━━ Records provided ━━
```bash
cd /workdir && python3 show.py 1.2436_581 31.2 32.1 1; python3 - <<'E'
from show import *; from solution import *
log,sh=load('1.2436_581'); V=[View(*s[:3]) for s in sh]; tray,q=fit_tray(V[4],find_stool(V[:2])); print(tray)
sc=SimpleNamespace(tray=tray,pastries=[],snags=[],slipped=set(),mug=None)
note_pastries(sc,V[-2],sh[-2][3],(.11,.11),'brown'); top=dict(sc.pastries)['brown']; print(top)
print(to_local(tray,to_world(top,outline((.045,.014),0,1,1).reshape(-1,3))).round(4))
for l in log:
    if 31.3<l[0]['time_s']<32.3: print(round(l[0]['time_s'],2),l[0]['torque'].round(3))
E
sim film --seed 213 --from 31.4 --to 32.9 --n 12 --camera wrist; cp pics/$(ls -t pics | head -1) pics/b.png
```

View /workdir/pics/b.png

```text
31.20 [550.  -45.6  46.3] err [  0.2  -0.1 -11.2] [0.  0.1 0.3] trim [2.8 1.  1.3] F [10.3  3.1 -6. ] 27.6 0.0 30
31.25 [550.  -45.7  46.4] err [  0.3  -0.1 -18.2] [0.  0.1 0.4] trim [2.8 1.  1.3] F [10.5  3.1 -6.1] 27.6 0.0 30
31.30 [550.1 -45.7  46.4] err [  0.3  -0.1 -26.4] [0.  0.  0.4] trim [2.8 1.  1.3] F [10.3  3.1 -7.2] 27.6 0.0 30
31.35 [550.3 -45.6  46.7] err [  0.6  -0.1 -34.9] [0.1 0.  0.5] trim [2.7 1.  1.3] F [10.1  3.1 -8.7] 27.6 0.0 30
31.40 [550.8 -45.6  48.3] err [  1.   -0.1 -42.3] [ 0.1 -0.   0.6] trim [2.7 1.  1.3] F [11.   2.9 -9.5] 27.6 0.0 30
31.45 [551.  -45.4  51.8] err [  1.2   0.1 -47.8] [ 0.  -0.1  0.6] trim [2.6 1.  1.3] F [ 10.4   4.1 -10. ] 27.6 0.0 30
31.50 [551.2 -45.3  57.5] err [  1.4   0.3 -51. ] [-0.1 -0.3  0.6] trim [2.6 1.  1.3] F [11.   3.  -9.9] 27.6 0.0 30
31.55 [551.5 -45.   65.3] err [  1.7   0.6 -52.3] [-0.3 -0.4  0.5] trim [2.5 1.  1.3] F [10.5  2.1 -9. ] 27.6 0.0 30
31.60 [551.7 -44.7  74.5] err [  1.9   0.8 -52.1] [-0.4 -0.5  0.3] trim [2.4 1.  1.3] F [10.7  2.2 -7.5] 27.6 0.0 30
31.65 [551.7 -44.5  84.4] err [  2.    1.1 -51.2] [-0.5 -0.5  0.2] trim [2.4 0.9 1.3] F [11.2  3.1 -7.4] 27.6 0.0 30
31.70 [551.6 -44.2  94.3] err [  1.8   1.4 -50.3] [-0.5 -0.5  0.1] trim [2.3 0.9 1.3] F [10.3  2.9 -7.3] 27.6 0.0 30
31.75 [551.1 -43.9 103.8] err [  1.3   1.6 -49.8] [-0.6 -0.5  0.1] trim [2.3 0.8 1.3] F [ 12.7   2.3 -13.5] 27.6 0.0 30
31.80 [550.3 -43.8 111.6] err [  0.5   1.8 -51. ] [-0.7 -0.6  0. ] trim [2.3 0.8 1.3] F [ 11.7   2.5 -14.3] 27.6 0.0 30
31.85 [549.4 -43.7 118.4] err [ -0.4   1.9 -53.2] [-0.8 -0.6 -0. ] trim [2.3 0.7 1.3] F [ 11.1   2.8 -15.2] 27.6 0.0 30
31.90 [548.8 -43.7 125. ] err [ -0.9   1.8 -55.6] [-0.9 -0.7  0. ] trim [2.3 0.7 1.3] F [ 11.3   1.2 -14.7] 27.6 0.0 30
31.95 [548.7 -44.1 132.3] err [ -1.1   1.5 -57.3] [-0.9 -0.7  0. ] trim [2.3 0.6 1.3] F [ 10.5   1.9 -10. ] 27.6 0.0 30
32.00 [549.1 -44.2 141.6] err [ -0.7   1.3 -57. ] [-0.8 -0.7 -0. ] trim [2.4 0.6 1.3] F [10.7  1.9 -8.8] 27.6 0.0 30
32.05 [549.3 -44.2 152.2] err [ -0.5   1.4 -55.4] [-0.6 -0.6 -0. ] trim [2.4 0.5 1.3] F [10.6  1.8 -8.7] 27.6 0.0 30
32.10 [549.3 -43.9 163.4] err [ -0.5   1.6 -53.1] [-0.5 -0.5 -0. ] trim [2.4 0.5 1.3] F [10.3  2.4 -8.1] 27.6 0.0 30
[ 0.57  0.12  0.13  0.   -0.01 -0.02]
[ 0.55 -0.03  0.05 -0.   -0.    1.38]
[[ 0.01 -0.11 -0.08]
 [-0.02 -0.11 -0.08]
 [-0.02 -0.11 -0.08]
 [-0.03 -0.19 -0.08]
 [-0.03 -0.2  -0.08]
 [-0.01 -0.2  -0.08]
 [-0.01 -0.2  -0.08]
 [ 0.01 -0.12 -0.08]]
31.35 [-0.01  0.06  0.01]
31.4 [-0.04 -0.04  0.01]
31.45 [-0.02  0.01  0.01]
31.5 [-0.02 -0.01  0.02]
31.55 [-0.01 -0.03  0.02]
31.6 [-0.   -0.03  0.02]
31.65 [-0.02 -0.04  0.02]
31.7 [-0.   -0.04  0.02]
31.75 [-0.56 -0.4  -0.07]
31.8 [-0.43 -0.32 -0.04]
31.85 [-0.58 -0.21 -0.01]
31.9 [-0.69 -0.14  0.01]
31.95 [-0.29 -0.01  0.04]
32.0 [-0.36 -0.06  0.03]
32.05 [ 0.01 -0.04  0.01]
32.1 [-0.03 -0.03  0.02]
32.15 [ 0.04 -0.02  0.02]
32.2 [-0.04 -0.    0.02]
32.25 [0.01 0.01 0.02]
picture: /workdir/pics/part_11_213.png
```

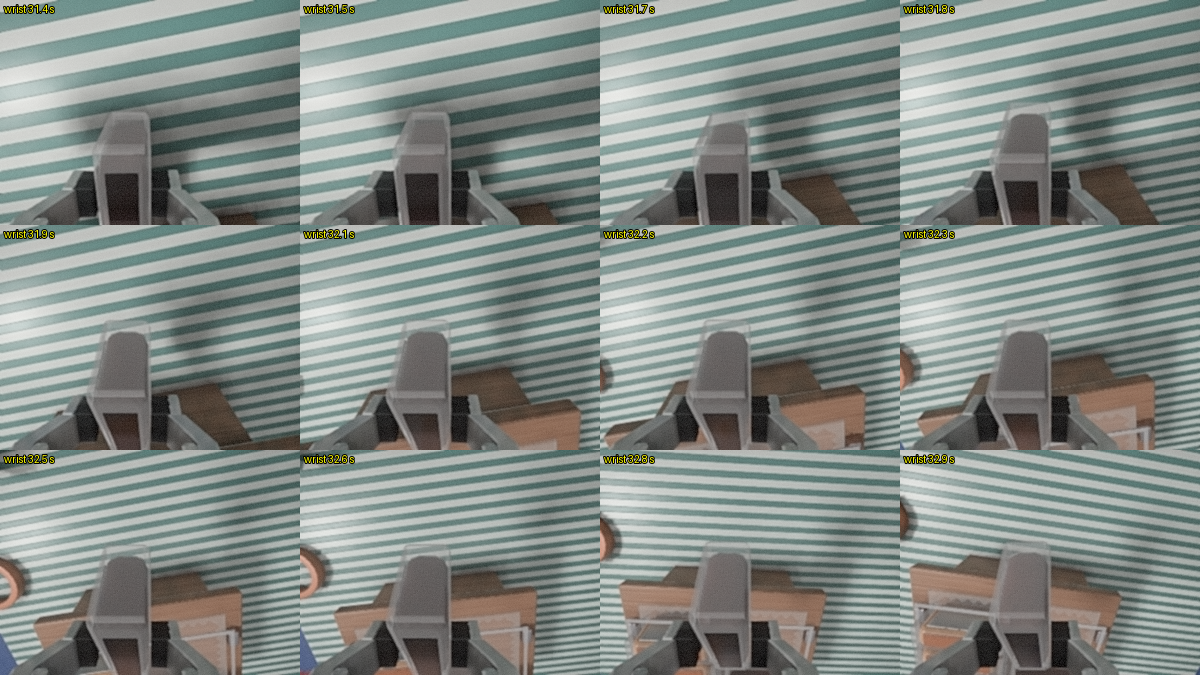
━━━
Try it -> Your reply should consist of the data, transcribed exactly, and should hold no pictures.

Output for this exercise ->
```bash
cd /workdir && python3 show.py 1.2436_581 31.2 32.1 1; python3 - <<'E'
from show import *; from solution import *
log,sh=load('1.2436_581'); V=[View(*s[:3]) for s in sh]; tray,q=fit_tray(V[4],find_stool(V[:2])); print(tray)
sc=SimpleNamespace(tray=tray,pastries=[],snags=[],slipped=set(),mug=None)
note_pastries(sc,V[-2],sh[-2][3],(.11,.11),'brown'); top=dict(sc.pastries)['brown']; print(top)
print(to_local(tray,to_world(top,outline((.045,.014),0,1,1).reshape(-1,3))).round(4))
for l in log:
    if 31.3<l[0]['time_s']<32.3: print(round(l[0]['time_s'],2),l[0]['torque'].round(3))
E
sim film --seed 213 --from 31.4 --to 32.9 --n 12 --camera wrist; cp pics/$(ls -t pics | head -1) pics/b.png
```

View /workdir/pics/b.png

```text
31.20 [550.  -45.6  46.3] err [  0.2  -0.1 -11.2] [0.  0.1 0.3] trim [2.8 1.  1.3] F [10.3  3.1 -6. ] 27.6 0.0 30
31.25 [550.  -45.7  46.4] err [  0.3  -0.1 -18.2] [0.  0.1 0.4] trim [2.8 1.  1.3] F [10.5  3.1 -6.1] 27.6 0.0 30
31.30 [550.1 -45.7  46.4] err [  0.3  -0.1 -26.4] [0.  0.  0.4] trim [2.8 1.  1.3] F [10.3  3.1 -7.2] 27.6 0.0 30
31.35 [550.3 -45.6  46.7] err [  0.6  -0.1 -34.9] [0.1 0.  0.5] trim [2.7 1.  1.3] F [10.1  3.1 -8.7] 27.6 0.0 30
31.40 [550.8 -45.6  48.3] err [  1.   -0.1 -42.3] [ 0.1 -0.   0.6] trim [2.7 1.  1.3] F [11.   2.9 -9.5] 27.6 0.0 30
31.45 [551.  -45.4  51.8] err [  1.2   0.1 -47.8] [ 0.  -0.1  0.6] trim [2.6 1.  1.3] F [ 10.4   4.1 -10. ] 27.6 0.0 30
31.50 [551.2 -45.3  57.5] err [  1.4   0.3 -51. ] [-0.1 -0.3  0.6] trim [2.6 1.  1.3] F [11.   3.  -9.9] 27.6 0.0 30
31.55 [551.5 -45.   65.3] err [  1.7   0.6 -52.3] [-0.3 -0.4  0.5] trim [2.5 1.  1.3] F [10.5  2.1 -9. ] 27.6 0.0 30
31.60 [551.7 -44.7  74.5] err [  1.9   0.8 -52.1] [-0.4 -0.5  0.3] trim [2.4 1.  1.3] F [10.7  2.2 -7.5] 27.6 0.0 30
31.65 [551.7 -44.5  84.4] err [  2.    1.1 -51.2] [-0.5 -0.5  0.2] trim [2.4 0.9 1.3] F [11.2  3.1 -7.4] 27.6 0.0 30
31.70 [551.6 -44.2  94.3] err [  1.8   1.4 -50.3] [-0.5 -0.5  0.1] trim [2.3 0.9 1.3] F [10.3  2.9 -7.3] 27.6 0.0 30
31.75 [551.1 -43.9 103.8] err [  1.3   1.6 -49.8] [-0.6 -0.5  0.1] trim [2.3 0.8 1.3] F [ 12.7   2.3 -13.5] 27.6 0.0 30
31.80 [550.3 -43.8 111.6] err [  0.5   1.8 -51. ] [-0.7 -0.6  0. ] trim [2.3 0.8 1.3] F [ 11.7   2.5 -14.3] 27.6 0.0 30
31.85 [549.4 -43.7 118.4] err [ -0.4   1.9 -53.2] [-0.8 -0.6 -0. ] trim [2.3 0.7 1.3] F [ 11.1   2.8 -15.2] 27.6 0.0 30
31.90 [548.8 -43.7 125. ] err [ -0.9   1.8 -55.6] [-0.9 -0.7  0. ] trim [2.3 0.7 1.3] F [ 11.3   1.2 -14.7] 27.6 0.0 30
31.95 [548.7 -44.1 132.3] err [ -1.1   1.5 -57.3] [-0.9 -0.7  0. ] trim [2.3 0.6 1.3] F [ 10.5   1.9 -10. ] 27.6 0.0 30
32.00 [549.1 -44.2 141.6] err [ -0.7   1.3 -57. ] [-0.8 -0.7 -0. ] trim [2.4 0.6 1.3] F [10.7  1.9 -8.8] 27.6 0.0 30
32.05 [549.3 -44.2 152.2] err [ -0.5   1.4 -55.4] [-0.6 -0.6 -0. ] trim [2.4 0.5 1.3] F [10.6  1.8 -8.7] 27.6 0.0 30
32.10 [549.3 -43.9 163.4] err [ -0.5   1.6 -53.1] [-0.5 -0.5 -0. ] trim [2.4 0.5 1.3] F [10.3  2.4 -8.1] 27.6 0.0 30
[ 0.57  0.12  0.13  0.   -0.01 -0.02]
[ 0.55 -0.03  0.05 -0.   -0.    1.38]
[[ 0.01 -0.11 -0.08]
 [-0.02 -0.11 -0.08]
 [-0.02 -0.11 -0.08]
 [-0.03 -0.19 -0.08]
 [-0.03 -0.2  -0.08]
 [-0.01 -0.2  -0.08]
 [-0.01 -0.2  -0.08]
 [ 0.01 -0.12 -0.08]]
31.35 [-0.01  0.06  0.01]
31.4 [-0.04 -0.04  0.01]
31.45 [-0.02  0.01  0.01]
31.5 [-0.02 -0.01  0.02]
31.55 [-0.01 -0.03  0.02]
31.6 [-0.   -0.03  0.02]
31.65 [-0.02 -0.04  0.02]
31.7 [-0.   -0.04  0.02]
31.75 [-0.56 -0.4  -0.07]
31.8 [-0.43 -0.32 -0.04]
31.85 [-0.58 -0.21 -0.01]
31.9 [-0.69 -0.14  0.01]
31.95 [-0.29 -0.01  0.04]
32.0 [-0.36 -0.06  0.03]
32.05 [ 0.01 -0.04  0.01]
32.1 [-0.03 -0.03  0.02]
32.15 [ 0.04 -0.02  0.02]
32.2 [-0.04 -0.    0.02]
32.25 [0.01 0.01 0.02]
picture: /workdir/pics/part_11_213.png
```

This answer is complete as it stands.